Брайтон встал с намерением незаметно податься назад, не потревожив змею, и, если удастся, выйти в дверь. Так люди отступают перед величием, ибо всякое величие властно, а во всякой власти таится нечто грозное. Брайтон знал, что он и пятясь найдет дверь. Пусть чудовище последует за ним — хозяева в угоду своему вкусу увешавшие стены картинами, позаботились и о щите со смертоносным восточным оружием, откуда можно будет схватить то, которое окажется наиболее подходящим сейчас. Тем временем беспощадная злоба все больше и больше разгоралась в глазах змеи.

Брайтон поднял правую ногу, прежде чем шагнуть назад. В ту же минуту он почувствовал, что не сможет заставить себя сделать это.

«Меня считают человеком отважным, — подумал он, — значит, отвага не что иное, как гордость? Неужели я способен отступить только потому, что никто не увидит моего позора?»

Он опирался правой рукой о спинку стула, так и не опустив ногу на пол.

— Глупости! — сказал он вслух, — не такой уж я трус, чтобы не признаться самому себе, что мне страшно.

Он поднял ногу чуть выше, слегка согнув колено, и резким движением опустил ее на пол — на вершок впереди левой.
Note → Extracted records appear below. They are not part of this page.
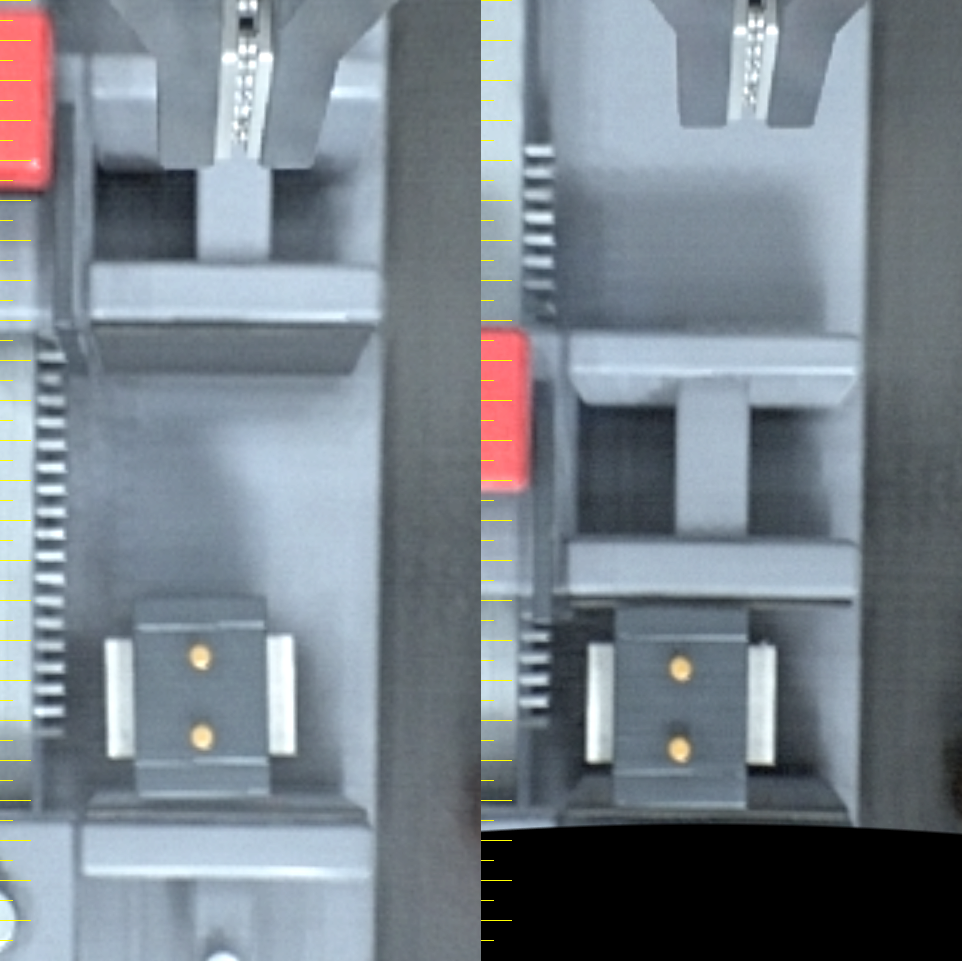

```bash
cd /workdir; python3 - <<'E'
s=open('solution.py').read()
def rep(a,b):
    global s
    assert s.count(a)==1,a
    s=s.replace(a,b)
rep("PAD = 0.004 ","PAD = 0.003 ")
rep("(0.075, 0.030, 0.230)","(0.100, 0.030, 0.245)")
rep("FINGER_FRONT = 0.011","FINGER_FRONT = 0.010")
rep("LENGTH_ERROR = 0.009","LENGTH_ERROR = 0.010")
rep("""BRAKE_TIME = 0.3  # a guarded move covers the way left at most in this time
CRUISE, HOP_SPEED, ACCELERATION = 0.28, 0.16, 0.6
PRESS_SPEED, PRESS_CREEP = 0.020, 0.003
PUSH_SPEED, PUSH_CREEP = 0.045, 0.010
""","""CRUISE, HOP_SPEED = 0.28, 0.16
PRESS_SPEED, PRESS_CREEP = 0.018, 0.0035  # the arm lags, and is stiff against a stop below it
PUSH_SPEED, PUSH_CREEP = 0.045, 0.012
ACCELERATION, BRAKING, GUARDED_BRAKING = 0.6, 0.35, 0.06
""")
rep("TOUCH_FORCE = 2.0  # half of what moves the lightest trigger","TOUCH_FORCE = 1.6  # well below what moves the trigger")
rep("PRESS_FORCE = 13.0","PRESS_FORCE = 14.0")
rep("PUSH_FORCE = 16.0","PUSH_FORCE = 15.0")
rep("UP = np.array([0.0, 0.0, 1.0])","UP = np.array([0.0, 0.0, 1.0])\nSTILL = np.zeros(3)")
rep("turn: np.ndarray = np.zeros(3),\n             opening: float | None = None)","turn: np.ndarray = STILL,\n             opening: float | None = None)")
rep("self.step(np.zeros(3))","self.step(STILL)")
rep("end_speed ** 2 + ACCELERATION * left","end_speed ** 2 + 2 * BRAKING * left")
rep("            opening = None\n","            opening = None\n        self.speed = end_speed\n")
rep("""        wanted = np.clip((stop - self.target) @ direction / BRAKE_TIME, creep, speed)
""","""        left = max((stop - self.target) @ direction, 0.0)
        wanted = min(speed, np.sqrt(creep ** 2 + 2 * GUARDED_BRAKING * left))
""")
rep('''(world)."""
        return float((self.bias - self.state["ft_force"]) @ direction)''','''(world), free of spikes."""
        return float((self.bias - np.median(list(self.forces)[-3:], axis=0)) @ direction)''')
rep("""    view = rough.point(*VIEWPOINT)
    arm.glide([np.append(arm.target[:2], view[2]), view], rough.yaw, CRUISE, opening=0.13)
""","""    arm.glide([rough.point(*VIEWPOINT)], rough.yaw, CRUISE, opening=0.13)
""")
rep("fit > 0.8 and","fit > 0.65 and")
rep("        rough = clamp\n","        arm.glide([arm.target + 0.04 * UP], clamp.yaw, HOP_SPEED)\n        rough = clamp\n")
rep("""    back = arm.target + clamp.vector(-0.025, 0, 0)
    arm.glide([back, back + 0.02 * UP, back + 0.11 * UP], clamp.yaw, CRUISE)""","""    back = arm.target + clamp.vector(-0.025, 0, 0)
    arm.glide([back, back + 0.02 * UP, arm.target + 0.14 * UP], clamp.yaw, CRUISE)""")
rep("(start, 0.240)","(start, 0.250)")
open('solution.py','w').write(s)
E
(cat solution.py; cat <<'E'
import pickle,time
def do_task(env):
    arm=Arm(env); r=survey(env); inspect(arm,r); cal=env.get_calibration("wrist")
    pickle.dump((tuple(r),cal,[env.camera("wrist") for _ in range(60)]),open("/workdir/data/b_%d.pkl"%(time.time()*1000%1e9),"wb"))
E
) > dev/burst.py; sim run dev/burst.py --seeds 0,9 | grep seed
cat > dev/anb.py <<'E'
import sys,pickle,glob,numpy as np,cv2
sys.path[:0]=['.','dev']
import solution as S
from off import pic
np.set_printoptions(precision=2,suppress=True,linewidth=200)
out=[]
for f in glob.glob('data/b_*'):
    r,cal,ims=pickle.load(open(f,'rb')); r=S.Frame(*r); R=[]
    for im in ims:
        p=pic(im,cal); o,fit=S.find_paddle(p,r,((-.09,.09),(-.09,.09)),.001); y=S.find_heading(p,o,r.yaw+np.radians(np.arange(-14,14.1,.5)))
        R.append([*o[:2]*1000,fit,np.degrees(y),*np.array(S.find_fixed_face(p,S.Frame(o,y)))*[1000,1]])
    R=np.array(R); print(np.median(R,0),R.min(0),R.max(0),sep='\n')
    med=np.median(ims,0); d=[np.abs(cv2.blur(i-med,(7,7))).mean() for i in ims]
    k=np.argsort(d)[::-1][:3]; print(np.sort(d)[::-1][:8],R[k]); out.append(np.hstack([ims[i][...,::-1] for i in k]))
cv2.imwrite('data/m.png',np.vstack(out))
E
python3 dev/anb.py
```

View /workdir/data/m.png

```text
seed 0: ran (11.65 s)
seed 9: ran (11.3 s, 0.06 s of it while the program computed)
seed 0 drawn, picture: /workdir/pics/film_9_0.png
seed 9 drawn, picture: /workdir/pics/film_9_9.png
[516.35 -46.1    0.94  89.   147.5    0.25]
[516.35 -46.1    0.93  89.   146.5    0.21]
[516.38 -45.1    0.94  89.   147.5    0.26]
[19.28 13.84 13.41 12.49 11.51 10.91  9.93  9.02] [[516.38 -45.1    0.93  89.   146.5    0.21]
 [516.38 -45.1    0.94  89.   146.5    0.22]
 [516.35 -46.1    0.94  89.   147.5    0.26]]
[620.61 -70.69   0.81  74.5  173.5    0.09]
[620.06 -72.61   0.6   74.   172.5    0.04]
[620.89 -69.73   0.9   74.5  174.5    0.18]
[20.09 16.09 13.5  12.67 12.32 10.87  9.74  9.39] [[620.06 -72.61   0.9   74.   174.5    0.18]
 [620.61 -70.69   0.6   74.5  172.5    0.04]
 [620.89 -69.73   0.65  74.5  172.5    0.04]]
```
Он не мог понять, как это случилось. Такой же результат дала попытка сделать шаг левой ногой; она очутилась впереди правой. Пальцы, лежавшие на спинке, сжались; рука вытянулась назад, не выпуская стула. Можно было подумать, что Брайтон ни за что не хочет расставаться со своей опорой. Свирепая змеиная голова по-прежнему лежала от внутреннего кольца к внешнему. Змея не двинулась, но глаза ее были теперь словно электрические искры, дробившиеся на множество светящихся игл.

Лицо человека посерело. Он снова сделал шаг вперед, затем второй, волоча за собой стул, и наконец со стуком повалил его на пол. Человек застонал; змея не издала ни звука, не шевельнулась, но глаза ее были словно два ослепительных солнца. И из-за этих солнц самого пресмыкающегося не было видно. Радужные круги расходились от них и, достигнув предела, один за другим лопались, словно мыльные пузыри; казалось, круги эти касаются его лица и тотчас же уплывают в неизмеримую даль. Где-то глухо бил большой барабан, и сквозь барабанную дробь изредка пробивалась музыка неизъяснимо нежная, словно звуки золотой арфы. Он узнал мелодию, которая раздавалась на рассвете у статуи Мемнона, и ему почудилось, что он стоит в тростниках на берегу Нила, стараясь уловить сквозь безмолвие столетий этот бессмертный гимн.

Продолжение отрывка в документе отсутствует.